(13.12.2018) Der Einsatz des Femtosekundenlasers bei Grauem Star des Auges (Katarakt) ist eine eigenständige medizinische Leistung im Sinne der GOÄ, weil er der klassischen Katarakt-​Operation in vielen Punkten überlegen ist. Sein Einsatz ist eine der von Katalogziffer 5855 erfassten ärztlichen Leistung vergleichbaren Leistung, so dass die Ziffer analog angesetzt werden kann. Nach § 5 Abs. 1 Satz 2 GOÄ ist aber lediglich eine Steigerung der GOÄ-Ziffer 5855 analog von 1,8 möglich (Amtsgericht Köln, Urteil vom 14. November 2018 – 118 C 526/17). 

Femtosekundenlaserbehandlung des Auges bei Katarakt kann mit GOÄ-Ziffer 5855 analog berechnet werdenPraxisanmerkung:

Damit der Patient nicht zwischen Arzt und zahlungsunwilliger Versicherung "zerrieben wird" sollte er die Versicherung sogleich schriftlich auf die hierzu ergangenen patientenfreundlichen Gerichtsurteile hinweisen und letztmalig unter Klageandrohung zur Zahlung auffordern. Zahlt die Versicherung auch dann nicht, sollte er einen Anwalt hinzuziehen, der die Forderungen sogleich ohne weiteren Zeitverlust einklagt. 

Tenor

Die Beklagte wird verurteilt, an den Kläger 1.336,20 EUR nebst Zinsen in Höhe von 5 Prozentpunkten über dem Basiszinssatz seit dem 09.01.2018 zu zahlen. Im Übrigen wird die Klage abgewiesen.

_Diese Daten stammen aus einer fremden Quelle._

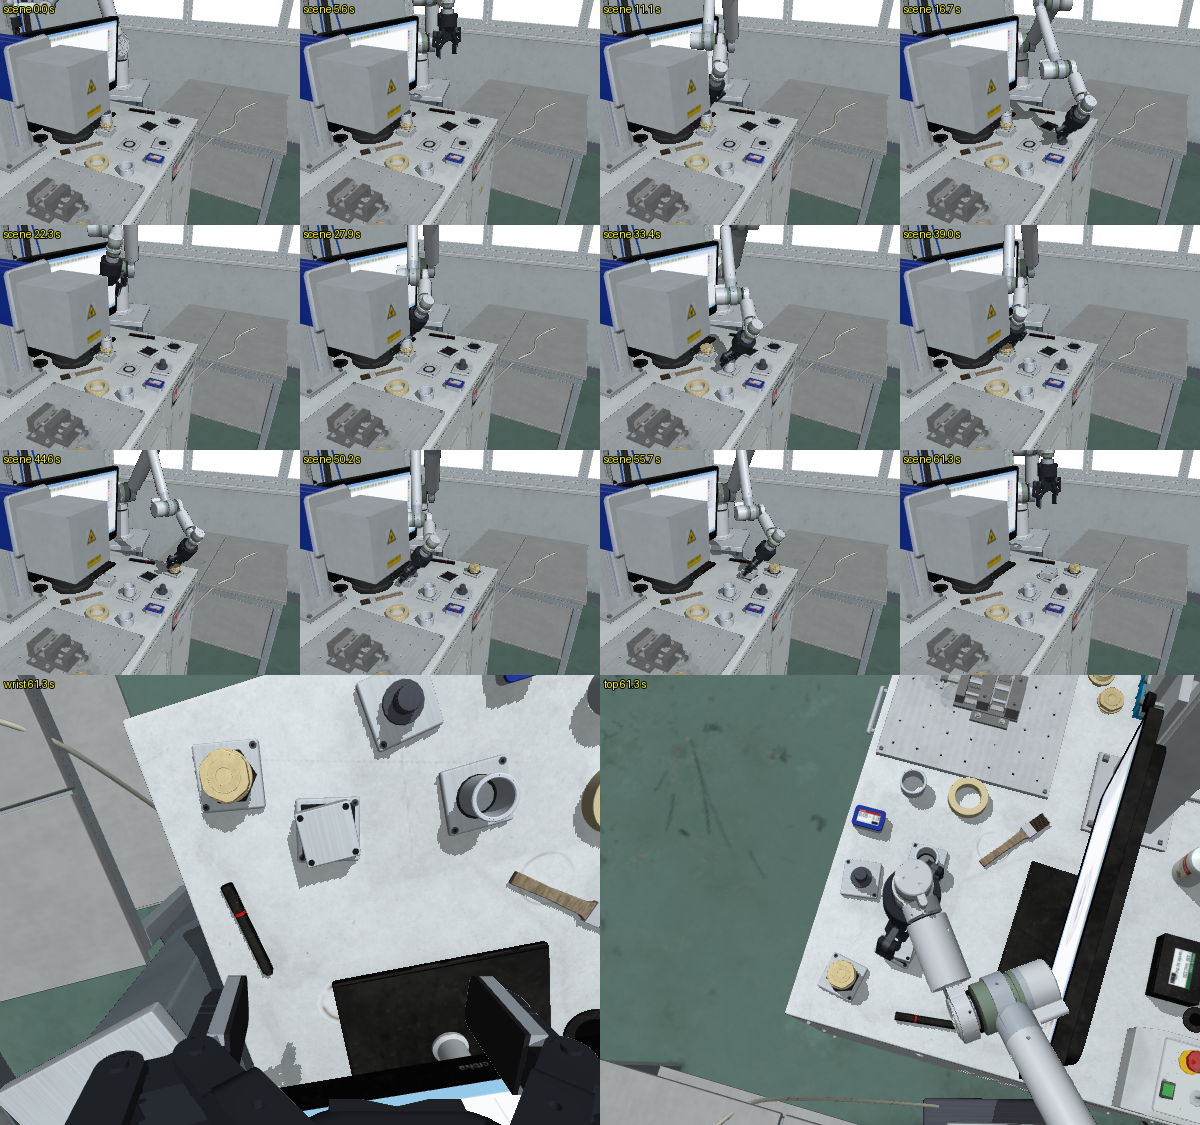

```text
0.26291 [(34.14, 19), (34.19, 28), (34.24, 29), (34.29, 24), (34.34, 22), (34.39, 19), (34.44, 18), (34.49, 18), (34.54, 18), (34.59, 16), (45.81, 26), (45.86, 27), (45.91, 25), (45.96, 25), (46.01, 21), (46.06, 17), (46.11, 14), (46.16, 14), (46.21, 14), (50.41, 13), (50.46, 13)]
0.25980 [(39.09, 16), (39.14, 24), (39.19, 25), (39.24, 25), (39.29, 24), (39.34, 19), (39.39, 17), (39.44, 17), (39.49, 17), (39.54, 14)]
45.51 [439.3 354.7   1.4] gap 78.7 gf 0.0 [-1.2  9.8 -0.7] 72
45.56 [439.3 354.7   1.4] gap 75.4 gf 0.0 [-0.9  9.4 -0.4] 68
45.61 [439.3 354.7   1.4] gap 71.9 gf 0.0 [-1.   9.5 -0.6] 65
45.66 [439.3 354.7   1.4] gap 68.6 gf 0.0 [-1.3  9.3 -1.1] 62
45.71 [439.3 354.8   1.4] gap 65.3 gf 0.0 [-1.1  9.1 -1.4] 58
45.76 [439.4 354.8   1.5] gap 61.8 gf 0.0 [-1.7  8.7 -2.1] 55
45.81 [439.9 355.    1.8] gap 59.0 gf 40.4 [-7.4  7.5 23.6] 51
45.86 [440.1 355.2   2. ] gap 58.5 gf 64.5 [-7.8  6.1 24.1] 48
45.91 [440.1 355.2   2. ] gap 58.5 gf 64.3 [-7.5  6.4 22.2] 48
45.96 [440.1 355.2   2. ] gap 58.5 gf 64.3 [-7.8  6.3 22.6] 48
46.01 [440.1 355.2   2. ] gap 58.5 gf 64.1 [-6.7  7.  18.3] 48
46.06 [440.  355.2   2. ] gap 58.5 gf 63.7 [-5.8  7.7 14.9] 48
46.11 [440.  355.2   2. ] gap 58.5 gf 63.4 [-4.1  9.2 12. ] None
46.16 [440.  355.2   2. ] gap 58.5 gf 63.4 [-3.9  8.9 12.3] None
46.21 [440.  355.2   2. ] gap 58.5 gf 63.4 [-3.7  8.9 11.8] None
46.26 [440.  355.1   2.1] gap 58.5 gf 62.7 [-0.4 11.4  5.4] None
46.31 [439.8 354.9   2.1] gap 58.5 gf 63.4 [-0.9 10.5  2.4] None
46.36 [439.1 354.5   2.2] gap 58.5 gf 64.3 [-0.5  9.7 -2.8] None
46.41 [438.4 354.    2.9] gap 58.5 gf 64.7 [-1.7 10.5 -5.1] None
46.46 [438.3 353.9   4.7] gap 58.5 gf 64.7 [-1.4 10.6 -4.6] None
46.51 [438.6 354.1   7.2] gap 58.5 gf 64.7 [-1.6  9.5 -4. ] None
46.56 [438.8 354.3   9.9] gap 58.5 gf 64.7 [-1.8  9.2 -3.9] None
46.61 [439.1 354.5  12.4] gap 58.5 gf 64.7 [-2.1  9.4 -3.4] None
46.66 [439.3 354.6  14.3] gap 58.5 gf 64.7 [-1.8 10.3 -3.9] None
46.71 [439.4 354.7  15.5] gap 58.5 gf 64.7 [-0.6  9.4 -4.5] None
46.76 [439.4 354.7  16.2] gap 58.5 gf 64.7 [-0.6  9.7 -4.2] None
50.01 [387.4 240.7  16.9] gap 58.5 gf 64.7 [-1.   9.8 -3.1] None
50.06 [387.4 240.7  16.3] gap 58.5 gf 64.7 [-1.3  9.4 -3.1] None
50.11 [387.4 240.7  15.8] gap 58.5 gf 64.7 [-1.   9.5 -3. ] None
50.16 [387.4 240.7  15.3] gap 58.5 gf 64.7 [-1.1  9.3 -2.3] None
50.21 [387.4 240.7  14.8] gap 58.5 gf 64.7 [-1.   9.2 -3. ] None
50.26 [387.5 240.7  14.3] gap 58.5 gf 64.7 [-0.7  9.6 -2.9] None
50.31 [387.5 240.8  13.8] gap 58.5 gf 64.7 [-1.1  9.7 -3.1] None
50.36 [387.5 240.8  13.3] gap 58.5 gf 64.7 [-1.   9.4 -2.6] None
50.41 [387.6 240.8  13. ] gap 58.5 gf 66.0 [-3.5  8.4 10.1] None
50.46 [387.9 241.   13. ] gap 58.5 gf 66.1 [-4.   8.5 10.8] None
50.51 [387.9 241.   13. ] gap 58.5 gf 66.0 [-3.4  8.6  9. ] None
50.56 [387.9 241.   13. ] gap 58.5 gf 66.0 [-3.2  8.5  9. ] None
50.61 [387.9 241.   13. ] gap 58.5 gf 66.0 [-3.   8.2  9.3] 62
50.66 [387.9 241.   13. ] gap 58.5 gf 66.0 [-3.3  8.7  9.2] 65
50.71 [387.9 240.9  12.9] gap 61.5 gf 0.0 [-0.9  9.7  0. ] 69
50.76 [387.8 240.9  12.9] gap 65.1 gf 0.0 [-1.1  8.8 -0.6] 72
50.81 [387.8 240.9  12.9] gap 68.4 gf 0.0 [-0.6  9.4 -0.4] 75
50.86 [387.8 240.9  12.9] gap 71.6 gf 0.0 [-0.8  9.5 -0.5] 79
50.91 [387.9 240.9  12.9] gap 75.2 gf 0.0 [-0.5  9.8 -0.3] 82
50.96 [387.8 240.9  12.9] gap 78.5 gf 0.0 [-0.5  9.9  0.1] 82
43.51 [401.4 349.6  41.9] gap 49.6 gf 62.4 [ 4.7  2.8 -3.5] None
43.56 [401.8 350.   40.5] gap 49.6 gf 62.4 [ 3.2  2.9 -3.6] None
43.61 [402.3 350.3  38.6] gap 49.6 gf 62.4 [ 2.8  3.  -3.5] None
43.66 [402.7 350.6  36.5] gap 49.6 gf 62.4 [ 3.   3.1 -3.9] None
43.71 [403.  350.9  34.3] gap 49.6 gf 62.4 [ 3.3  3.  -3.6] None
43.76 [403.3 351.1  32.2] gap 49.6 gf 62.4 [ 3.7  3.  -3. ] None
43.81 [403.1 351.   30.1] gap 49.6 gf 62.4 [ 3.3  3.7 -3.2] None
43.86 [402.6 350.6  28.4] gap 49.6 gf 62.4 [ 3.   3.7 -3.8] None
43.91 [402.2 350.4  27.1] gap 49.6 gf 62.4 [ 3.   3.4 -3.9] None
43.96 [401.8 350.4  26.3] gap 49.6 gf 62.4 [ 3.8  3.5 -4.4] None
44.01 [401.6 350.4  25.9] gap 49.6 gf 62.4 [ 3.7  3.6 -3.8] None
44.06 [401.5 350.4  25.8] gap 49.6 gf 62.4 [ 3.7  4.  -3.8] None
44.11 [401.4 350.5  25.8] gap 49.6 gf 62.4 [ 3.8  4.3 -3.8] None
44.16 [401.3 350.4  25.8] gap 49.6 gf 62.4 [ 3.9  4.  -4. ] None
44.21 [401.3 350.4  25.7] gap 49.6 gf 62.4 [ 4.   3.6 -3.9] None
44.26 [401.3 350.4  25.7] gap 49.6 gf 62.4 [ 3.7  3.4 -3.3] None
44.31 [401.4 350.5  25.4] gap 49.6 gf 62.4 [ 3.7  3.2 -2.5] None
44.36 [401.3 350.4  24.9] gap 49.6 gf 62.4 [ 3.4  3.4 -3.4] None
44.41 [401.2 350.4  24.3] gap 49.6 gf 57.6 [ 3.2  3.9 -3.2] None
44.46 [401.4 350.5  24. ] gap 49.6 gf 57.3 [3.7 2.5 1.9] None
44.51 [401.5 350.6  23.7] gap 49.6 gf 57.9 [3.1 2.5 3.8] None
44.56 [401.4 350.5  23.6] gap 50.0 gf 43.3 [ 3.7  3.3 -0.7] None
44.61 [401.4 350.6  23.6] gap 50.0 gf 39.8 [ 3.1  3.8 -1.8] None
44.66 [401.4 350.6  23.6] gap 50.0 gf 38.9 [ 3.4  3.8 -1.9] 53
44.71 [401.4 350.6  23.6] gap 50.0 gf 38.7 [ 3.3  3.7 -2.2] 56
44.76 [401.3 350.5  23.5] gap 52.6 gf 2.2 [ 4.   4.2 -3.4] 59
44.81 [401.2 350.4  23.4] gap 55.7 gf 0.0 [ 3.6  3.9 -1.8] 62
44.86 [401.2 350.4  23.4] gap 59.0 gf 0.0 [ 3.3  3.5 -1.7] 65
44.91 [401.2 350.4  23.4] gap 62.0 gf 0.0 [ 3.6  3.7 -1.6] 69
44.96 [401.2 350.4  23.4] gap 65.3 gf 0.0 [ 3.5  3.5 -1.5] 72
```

Die Kosten des Rechtsstreits tragen zu 35 % der Kläger und zu 65 % die Beklagte.

Das Urteil ist vorläufig vollstreckbar, für den Kläger jedoch nur gegen Sicherheitsleistung in Höhe von 110 % des jeweils zu vollstreckenden Betrags. Der Kläger darf die Vollstreckung durch Sicherheitsleistung in Höhe von 110 % des aufgrund des Urteils vollstreckbaren Betrags abwenden, wenn nicht die Beklagte vor der Vollstreckung Sicherheit in Höhe von 110 % des jeweils zu vollstreckenden Betrags leistet.

Tatbestand

Der Kläger ist bei der Beklagten privat krankenvollversichert. Er unterzog sich am 29.08.2017 und 16.10.2017 in dem Augenzentrum … einer Katarakt-​Operation unter Verwendung des Femtosekundenlasers.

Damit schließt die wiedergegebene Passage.